No more No means yes, anyway, thinks Snowman.
In the world of Oryx and Crake—a future rendered precivilized by catastrophe—one can feel the influences of Denis Johnson’s Fiskadoro, or Walter M. Miller, Jr.’s A Canticle for Leibowitz. In the novel’s whimsical fantasies of biological evolution and technology, one can discern the dark left hand of Ursula K. Le Guin, and in its shrugging, eschatological amusement it channels the spirit of Kurt Vonnegut. In fact, the sick joke and the botched experiment are offered up as rough equivalents and become, through the technical alchemy of the novel, a kind of trope for life itself.

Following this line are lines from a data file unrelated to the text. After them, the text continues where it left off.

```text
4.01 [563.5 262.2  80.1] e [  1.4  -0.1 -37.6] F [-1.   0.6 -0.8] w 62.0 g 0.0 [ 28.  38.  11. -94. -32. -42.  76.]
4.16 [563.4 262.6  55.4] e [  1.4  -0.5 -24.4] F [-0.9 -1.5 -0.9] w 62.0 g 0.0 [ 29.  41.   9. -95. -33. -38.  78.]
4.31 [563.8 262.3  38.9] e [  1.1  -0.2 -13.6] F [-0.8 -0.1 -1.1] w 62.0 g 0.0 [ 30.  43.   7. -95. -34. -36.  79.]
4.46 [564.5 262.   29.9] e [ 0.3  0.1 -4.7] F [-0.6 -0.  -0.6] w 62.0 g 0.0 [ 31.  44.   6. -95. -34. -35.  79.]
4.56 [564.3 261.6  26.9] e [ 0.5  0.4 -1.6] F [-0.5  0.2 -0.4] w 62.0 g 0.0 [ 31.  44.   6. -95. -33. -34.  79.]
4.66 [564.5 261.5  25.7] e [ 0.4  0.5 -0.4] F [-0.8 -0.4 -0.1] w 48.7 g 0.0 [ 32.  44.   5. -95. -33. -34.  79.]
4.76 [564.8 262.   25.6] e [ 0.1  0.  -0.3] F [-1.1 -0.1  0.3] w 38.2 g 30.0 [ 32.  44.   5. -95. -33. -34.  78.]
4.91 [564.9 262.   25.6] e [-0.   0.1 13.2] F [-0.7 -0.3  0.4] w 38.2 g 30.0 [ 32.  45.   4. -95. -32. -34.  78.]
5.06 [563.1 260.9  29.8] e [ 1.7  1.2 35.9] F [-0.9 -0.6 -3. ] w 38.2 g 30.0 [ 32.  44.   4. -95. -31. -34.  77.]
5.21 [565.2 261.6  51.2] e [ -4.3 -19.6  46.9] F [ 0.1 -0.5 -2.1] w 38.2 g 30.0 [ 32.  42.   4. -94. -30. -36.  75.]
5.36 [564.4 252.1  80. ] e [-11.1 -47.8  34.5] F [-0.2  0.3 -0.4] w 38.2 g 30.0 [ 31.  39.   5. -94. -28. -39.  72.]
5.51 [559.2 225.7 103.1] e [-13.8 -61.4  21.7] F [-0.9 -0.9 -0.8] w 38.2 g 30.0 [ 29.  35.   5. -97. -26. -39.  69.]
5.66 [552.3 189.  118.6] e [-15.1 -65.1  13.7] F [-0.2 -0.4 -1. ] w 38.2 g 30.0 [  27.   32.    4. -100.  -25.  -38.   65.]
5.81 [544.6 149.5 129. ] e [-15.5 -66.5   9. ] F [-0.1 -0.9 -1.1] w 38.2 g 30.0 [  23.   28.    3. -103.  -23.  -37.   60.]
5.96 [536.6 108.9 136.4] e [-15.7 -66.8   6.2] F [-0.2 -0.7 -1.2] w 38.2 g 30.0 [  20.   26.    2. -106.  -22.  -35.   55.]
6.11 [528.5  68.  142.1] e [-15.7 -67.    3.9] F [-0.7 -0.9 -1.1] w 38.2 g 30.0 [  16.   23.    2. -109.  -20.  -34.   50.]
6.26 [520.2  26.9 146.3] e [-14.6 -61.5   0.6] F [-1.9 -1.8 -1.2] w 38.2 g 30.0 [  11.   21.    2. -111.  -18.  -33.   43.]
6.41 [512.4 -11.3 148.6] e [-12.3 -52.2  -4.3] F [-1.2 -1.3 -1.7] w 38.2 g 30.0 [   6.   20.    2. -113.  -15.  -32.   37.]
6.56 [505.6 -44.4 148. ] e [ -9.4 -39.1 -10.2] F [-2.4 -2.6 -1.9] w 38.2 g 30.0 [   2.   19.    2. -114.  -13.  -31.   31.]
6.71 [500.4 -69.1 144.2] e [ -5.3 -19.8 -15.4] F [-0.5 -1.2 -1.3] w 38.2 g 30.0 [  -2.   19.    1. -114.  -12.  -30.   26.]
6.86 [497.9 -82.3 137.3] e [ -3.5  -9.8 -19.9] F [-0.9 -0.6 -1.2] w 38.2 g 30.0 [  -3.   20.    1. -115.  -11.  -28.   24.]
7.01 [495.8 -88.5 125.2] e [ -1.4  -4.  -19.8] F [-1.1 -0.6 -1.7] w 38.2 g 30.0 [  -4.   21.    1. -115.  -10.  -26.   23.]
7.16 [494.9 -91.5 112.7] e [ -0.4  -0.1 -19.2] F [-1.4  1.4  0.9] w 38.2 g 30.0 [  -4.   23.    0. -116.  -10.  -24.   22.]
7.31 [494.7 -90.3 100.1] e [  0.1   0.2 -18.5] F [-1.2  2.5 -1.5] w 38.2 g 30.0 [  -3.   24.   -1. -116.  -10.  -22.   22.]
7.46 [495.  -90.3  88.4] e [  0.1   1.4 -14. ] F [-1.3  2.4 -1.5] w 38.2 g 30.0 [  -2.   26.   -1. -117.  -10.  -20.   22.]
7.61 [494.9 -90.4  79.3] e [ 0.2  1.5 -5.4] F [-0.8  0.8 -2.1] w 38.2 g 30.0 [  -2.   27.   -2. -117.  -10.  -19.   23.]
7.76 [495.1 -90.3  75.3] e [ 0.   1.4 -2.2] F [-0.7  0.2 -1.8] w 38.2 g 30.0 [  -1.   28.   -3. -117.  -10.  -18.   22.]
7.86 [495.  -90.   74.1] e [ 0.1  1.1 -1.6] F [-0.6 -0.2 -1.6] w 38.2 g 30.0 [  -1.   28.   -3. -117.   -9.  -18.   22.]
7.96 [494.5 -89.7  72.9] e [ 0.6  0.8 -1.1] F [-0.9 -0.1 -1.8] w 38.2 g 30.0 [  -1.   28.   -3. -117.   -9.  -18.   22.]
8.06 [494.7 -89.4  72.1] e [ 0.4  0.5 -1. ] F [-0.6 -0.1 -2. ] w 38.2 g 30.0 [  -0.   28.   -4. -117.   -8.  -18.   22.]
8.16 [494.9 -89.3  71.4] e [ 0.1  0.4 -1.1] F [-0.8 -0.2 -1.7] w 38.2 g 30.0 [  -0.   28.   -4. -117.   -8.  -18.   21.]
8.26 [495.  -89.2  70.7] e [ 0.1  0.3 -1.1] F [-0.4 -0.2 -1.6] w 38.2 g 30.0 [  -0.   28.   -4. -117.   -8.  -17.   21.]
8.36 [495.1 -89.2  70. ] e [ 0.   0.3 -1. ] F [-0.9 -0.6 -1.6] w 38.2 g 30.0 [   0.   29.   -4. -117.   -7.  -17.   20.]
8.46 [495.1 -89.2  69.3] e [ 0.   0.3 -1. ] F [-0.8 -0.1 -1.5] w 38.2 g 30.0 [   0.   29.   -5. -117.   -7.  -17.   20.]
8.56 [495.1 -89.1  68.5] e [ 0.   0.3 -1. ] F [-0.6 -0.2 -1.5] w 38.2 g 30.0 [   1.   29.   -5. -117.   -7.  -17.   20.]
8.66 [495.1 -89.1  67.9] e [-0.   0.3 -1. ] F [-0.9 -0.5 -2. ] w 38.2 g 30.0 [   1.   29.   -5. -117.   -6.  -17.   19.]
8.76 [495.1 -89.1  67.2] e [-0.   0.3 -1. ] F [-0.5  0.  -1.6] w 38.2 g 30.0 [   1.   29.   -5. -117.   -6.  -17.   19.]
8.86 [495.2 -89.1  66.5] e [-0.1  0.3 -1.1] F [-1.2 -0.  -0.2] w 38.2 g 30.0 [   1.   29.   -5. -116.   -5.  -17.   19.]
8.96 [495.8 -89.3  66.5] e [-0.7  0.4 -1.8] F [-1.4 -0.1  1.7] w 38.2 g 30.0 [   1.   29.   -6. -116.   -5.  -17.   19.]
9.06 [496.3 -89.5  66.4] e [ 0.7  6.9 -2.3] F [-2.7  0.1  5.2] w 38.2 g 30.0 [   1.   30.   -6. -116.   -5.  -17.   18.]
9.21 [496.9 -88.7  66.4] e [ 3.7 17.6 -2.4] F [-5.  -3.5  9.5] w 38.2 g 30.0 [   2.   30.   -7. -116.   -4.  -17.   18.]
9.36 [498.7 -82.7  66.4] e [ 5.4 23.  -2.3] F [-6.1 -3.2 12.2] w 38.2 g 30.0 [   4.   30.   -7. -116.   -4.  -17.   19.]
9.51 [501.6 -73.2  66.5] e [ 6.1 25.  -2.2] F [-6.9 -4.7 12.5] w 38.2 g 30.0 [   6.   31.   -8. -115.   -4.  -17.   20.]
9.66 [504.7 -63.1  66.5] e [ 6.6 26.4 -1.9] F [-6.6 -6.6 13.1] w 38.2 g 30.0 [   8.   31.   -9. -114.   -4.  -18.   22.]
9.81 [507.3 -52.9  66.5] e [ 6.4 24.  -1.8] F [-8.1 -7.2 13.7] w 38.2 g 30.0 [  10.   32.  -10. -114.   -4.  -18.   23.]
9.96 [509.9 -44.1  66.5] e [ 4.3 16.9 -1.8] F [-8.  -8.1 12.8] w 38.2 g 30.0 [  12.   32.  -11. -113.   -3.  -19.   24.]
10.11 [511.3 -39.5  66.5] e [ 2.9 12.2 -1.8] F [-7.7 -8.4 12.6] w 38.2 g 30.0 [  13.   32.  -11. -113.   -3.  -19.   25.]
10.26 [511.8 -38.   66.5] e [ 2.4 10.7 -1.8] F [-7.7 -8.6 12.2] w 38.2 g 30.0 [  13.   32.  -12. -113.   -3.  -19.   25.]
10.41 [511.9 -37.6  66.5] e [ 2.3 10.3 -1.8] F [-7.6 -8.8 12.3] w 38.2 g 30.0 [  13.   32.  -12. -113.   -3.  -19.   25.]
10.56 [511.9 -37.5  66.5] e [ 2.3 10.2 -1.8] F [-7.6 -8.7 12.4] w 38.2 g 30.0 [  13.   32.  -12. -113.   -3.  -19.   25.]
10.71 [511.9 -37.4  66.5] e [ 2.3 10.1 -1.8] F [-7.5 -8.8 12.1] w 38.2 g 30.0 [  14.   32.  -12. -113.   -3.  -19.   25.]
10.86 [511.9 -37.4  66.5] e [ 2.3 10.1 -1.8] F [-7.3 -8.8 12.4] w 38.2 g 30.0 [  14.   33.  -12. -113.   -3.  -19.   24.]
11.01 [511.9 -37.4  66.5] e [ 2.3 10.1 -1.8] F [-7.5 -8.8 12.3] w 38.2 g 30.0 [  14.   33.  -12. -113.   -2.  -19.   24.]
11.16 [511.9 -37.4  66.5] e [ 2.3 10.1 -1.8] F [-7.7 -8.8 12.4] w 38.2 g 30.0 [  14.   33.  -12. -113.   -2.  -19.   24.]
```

Seventeen years ago Mary McCarthy, reviewing The Handmaid’s Tale, found it unconvincing as a jeremiad: “Surely the essential element of a cautionary tale is recognition….It is an effect, for me, almost strikingly missing.” She complained, too, about the weak characterizations, and suggested that the novel’s lack of a new language for its future, such as Orwell had created in 1984, left its world less than fully imagined. But a dystopian novel is not intended as a literal forecast, or even necessarily as a logical extension of our current world. It is simply, and not so simply, a bad dream of our present time, an exquisitely designed horror show in which things are changed from what we do know to a dream version of what we don’t. Atwood does this well. To ask a novel to do more is to misunderstand its nature. Besides, given what is known about fish-gene-enhanced tomatoes—or those genetically modified goats that produce spider silk—the biologically reengineered world of Oryx and Crake ceases to seem very far-fetched. As for the characters here, McCarthy would be more pleased. They are mostly male, Atwood being rare among feminist writers in apparently liking her men—if not their institutions—better than her women. (Not since Edith Wharton has a female writer filled her oeuvre with so many unpleasant female characters.) Jimmy is not only complex, sympathetic, and anchoring; he is also the observer of the new language that abounds in this new world, and the curator and lexicographer of the old words that no one uses anymore—“Knell. Kern. Alack.” Atwood does Orwell, and McCarthy, one better. She even devises a kind of exuberant elegy for the word toast.